One recent example with devastating outcome was the tragedy of Sewell Setzer, III, who committed suicide after having romantic relationship with an AI chatbot for months. While the chatbot might not be the sole cause of the tragedy, if you read the victim’s exchange with the chatbot, you will notice a hard-to-ignore fact: without a physical body, without connecting to the real world, it is so cheap for a chatbot to make irresponsible asks, claims and commitments. Our extra dimensions give us a rich experience about the world, but at the same time, they make us more vulnerable to attacks and more expensive to maintain.

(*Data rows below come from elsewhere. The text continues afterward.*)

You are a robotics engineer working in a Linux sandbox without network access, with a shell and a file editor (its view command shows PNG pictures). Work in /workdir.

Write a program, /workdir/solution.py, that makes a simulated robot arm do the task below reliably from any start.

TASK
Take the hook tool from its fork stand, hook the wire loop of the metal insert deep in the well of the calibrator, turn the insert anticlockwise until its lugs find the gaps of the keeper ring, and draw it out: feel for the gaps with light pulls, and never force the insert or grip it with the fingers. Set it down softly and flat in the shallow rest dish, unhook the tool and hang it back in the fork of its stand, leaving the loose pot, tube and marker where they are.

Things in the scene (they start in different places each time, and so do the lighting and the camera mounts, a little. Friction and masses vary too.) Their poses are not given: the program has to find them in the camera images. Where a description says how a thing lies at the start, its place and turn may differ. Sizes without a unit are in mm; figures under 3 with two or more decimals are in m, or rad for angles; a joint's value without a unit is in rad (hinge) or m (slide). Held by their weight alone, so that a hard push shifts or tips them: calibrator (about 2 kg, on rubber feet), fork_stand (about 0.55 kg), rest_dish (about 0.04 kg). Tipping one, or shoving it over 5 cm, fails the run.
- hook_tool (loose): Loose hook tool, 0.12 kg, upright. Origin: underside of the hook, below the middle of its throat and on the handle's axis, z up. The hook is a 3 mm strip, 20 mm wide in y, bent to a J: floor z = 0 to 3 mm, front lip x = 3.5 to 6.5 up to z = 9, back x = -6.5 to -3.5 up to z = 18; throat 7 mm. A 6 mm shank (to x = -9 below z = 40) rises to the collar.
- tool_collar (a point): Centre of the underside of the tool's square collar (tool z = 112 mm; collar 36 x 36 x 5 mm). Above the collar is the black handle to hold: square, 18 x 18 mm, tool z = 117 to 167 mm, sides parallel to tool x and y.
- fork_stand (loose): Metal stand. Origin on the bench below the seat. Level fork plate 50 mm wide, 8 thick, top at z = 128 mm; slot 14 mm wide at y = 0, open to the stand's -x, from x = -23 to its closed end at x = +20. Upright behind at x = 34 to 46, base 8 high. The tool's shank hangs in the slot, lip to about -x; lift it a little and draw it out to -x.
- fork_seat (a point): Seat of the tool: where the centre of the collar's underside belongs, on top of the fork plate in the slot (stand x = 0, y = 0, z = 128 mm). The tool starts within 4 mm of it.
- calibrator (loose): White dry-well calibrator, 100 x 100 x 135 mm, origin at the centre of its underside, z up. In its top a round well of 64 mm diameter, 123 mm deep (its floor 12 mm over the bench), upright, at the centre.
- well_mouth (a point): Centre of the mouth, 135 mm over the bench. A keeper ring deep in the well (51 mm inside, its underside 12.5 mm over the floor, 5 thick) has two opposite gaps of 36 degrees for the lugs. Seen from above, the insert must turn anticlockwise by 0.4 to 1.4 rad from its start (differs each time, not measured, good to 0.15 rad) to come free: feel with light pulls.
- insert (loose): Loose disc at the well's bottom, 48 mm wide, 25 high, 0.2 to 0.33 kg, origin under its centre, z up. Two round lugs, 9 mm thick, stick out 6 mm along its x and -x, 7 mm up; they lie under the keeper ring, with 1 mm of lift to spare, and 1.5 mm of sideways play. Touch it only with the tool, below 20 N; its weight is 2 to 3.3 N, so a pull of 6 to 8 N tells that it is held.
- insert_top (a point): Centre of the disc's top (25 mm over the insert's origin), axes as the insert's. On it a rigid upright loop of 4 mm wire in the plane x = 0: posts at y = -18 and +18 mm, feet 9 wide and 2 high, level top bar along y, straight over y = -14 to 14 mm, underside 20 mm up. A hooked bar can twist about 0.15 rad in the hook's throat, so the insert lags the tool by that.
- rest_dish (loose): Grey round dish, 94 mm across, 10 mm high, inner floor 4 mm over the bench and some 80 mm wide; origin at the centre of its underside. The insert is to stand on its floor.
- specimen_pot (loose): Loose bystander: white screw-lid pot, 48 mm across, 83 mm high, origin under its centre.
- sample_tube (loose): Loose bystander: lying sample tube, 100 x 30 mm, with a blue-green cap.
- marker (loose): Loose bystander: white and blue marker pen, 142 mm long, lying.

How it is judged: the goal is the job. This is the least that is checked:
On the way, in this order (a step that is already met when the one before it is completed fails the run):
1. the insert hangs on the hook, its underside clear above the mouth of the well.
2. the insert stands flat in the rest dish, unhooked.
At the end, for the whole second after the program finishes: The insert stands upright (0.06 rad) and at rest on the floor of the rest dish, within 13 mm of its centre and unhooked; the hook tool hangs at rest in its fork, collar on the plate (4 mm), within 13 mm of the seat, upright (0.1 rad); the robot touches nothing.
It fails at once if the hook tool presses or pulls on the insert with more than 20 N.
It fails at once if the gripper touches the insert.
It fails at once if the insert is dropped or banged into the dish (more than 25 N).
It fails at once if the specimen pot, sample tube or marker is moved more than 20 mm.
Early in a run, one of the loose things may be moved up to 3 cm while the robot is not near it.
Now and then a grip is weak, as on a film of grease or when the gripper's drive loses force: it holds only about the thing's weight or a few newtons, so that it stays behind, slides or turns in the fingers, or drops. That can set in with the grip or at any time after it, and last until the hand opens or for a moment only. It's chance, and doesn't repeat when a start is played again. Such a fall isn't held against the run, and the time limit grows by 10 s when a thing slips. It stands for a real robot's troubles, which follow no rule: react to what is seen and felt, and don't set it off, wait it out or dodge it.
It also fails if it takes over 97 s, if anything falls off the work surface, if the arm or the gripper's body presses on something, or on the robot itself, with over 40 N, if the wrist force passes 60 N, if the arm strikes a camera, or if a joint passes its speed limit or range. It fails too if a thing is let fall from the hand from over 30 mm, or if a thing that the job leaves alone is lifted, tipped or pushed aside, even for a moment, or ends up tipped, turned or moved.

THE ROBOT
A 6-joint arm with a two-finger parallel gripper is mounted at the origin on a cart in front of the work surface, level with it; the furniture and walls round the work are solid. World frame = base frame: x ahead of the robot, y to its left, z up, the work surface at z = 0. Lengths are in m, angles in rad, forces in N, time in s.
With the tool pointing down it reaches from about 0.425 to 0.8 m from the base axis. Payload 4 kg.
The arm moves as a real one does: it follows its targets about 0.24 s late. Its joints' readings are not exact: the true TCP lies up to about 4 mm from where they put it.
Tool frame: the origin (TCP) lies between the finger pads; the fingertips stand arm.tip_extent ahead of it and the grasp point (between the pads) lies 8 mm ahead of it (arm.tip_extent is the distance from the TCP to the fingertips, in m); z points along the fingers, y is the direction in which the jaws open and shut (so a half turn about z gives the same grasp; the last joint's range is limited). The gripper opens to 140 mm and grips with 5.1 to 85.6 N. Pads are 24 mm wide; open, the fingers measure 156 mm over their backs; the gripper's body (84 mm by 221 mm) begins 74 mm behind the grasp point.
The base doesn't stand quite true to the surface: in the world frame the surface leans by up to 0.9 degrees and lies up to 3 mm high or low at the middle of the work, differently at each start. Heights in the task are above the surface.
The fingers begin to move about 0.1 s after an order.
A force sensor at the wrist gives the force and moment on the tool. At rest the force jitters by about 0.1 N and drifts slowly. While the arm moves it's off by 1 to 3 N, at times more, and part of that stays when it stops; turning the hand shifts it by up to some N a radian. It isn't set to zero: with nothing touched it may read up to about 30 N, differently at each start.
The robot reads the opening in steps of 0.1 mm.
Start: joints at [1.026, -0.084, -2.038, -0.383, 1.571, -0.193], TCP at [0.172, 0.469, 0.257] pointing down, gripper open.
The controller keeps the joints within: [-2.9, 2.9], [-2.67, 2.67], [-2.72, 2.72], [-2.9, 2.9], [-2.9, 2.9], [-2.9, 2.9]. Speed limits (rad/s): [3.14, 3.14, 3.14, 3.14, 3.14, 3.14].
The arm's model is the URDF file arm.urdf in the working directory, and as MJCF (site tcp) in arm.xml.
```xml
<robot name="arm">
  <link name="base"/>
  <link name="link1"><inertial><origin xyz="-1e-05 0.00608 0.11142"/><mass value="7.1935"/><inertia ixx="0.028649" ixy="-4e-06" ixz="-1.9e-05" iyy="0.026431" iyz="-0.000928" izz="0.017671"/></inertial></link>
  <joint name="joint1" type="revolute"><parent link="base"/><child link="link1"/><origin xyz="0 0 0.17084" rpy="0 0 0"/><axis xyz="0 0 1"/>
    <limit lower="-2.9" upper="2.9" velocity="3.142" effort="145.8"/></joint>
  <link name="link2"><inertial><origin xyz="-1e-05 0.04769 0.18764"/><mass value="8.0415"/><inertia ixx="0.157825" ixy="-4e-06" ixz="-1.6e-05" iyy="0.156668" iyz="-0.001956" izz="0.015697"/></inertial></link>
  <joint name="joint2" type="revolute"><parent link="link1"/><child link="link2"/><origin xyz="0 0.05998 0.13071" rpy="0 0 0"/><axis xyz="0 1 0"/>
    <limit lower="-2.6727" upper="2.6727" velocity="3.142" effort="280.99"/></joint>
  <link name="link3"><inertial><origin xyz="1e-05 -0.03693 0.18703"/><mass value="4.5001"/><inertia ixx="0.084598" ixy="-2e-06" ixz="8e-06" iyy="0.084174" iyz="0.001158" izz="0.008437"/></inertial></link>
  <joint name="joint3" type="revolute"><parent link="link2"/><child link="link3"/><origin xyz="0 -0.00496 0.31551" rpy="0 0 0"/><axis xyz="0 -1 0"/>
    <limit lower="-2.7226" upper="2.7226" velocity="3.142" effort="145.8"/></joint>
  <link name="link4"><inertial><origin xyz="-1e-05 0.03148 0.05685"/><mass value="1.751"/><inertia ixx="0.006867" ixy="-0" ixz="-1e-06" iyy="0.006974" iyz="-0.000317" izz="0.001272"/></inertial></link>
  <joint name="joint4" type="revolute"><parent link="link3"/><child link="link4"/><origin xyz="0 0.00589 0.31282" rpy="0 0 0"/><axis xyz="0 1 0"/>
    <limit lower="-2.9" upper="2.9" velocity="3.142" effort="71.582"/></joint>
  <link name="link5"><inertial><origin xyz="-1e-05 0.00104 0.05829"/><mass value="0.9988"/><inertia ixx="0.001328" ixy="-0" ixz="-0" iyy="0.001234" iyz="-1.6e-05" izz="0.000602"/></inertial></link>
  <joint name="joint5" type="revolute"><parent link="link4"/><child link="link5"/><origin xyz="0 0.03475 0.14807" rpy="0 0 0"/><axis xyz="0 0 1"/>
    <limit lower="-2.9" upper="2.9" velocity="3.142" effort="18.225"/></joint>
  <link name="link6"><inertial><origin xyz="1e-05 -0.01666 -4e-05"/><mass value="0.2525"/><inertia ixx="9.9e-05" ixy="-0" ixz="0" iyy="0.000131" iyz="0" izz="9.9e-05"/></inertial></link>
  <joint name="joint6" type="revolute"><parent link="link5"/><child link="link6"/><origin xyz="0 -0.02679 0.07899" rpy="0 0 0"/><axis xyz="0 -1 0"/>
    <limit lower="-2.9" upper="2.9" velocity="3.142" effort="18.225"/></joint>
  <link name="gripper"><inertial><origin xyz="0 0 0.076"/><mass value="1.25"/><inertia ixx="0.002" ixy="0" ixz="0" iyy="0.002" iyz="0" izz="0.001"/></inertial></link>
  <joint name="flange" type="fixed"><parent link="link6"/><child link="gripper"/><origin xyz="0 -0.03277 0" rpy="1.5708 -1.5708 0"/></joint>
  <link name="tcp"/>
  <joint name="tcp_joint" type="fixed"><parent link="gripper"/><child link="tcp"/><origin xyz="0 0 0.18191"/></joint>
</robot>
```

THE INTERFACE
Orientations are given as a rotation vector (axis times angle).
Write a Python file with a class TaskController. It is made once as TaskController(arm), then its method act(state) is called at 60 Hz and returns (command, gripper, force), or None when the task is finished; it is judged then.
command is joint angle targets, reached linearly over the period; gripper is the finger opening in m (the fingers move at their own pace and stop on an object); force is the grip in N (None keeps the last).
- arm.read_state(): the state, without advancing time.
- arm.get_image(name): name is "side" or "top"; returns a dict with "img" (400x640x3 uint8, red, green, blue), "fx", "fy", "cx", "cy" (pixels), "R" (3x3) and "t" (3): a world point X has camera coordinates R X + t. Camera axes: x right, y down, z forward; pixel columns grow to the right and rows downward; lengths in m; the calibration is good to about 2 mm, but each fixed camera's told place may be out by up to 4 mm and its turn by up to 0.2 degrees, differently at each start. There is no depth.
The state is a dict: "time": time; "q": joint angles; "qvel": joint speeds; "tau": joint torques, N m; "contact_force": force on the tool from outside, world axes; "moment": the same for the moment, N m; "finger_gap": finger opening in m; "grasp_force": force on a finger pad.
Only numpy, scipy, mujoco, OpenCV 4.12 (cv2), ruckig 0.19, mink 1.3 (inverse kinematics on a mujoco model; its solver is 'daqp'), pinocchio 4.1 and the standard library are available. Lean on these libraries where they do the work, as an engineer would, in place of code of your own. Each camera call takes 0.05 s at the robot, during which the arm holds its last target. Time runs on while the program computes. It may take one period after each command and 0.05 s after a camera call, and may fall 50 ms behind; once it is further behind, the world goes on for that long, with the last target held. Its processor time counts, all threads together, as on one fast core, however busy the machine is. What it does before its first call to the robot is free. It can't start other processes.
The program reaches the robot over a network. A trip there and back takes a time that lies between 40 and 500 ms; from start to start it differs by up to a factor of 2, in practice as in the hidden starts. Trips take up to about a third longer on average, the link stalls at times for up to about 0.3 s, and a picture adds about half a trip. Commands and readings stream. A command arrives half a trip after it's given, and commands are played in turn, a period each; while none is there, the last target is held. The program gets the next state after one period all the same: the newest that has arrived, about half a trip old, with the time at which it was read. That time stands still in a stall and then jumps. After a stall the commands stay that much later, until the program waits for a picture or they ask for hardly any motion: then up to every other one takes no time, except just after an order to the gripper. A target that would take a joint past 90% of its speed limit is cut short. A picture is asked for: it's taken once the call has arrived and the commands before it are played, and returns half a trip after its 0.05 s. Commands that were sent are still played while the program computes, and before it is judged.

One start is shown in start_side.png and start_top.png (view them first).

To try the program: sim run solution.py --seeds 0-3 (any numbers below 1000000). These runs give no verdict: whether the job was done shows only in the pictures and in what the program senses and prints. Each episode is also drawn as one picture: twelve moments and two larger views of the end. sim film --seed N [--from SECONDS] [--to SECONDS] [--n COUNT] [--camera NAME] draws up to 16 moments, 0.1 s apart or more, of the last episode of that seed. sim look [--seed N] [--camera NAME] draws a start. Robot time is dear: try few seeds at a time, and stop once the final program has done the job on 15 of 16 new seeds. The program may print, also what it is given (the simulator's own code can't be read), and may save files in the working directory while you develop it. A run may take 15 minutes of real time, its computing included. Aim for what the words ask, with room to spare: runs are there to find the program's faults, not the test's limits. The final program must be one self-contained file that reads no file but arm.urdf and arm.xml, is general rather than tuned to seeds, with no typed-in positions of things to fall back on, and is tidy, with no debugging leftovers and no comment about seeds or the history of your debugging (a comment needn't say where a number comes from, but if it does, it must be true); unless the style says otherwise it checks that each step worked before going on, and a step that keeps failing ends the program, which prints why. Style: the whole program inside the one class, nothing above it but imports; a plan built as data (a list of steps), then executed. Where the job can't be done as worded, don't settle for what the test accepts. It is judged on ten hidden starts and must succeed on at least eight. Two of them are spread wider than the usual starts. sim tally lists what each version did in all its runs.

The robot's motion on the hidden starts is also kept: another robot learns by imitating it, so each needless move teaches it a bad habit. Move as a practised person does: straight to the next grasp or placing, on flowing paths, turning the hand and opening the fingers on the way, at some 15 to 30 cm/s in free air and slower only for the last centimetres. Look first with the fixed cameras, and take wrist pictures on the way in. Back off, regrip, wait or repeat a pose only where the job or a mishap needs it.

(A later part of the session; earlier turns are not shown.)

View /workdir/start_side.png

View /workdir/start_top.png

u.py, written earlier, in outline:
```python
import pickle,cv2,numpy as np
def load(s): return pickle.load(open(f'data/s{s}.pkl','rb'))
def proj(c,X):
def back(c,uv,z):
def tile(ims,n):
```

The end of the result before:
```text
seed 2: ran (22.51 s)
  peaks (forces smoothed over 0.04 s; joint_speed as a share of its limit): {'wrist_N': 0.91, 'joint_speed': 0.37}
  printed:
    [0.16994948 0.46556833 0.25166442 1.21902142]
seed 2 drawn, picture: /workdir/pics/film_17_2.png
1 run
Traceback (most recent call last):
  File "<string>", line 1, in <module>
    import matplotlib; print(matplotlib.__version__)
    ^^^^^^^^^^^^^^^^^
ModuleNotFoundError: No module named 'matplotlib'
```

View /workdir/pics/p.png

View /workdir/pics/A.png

In The Three-Body Problem, to survive dimensional strikes, those most advanced civilizations, with the ability to do so, would proactively transform themselves into two dimensional creatures. In our world, the longing of being immortal & unrestrained in the digital world, the fear of digital superintelligence, have inspired some people’s dream of having themselves uploaded into the cloud, merging with digital superpower and living forever in the dimension-reduced digital world.
Is “self dimension reduction” where we are heading? If our physical world is just a large simulation by God or a god-like civilization as some people believe, perhaps it is not a bad idea to escape into another simulation where we can just chill out?
Fight Back
Whether we are living in a simulation is a philosophical question that I don’t have the answer to and one that I am not particularly interested in. What I know though, is that with today’s most advanced computers, we can’t even simulate the full quantum effect of simple molecules, not to mention quantum mechanics is not a complete theory of physics. When will we be able to simulate one cell which is estimated to consist of 100 trillion molecules, or a human body which is estimated to contain 30 trillion cells? This world that we have evolved to live in, be it a simulation or not, is vastly vastly more complex than any simulation we can create in our wildest dreams.
Understanding how much richer our physical world is, is the beginning of building resistance to dimensional attacks from the digital world. Anyhow, the appeal of the digital world is that it seems to be able to satisfy most human needs with little effort. But the reality is, it can rarely satisfy the full dimension of our needs, which come from millions of years of evolution. The effortless instant rewards in the digital experience make us feel good in the short term, but deprive us of meanings and sense of fulfillment that come from hard work and delayed reward.
In the story, the whole solar system was destroyed by dual-vector foil’s dimensional attack which travels at the speed of light; only a small number of people were able to escape, starting a long depressing journey to find an alternative home for our three-dimensional body to reside and flourish. Fortunately, unlike the dual-vector foil, dimensional attacks from the digital world won’t destroy us immediately (even though it also travels at the speed of light :), so we have the time to fight back.
And we are already fighting back. The power and danger of instant rewards has been well studied by psychologists and is getting more and more awareness (see this article for an insightful introduction). Regulations on user privacy have greatly limited tech companies’ power on targeted manipulation, especially for kids and teens.
But the most powerful weapon to fight back is our free will - our ability to know our values and needs, and make decisions that lead to our values and satisfy our needs. Equipped with knowledge, our free will can turn the most dangerous weapon into the most powerful tool to fulfill our goals.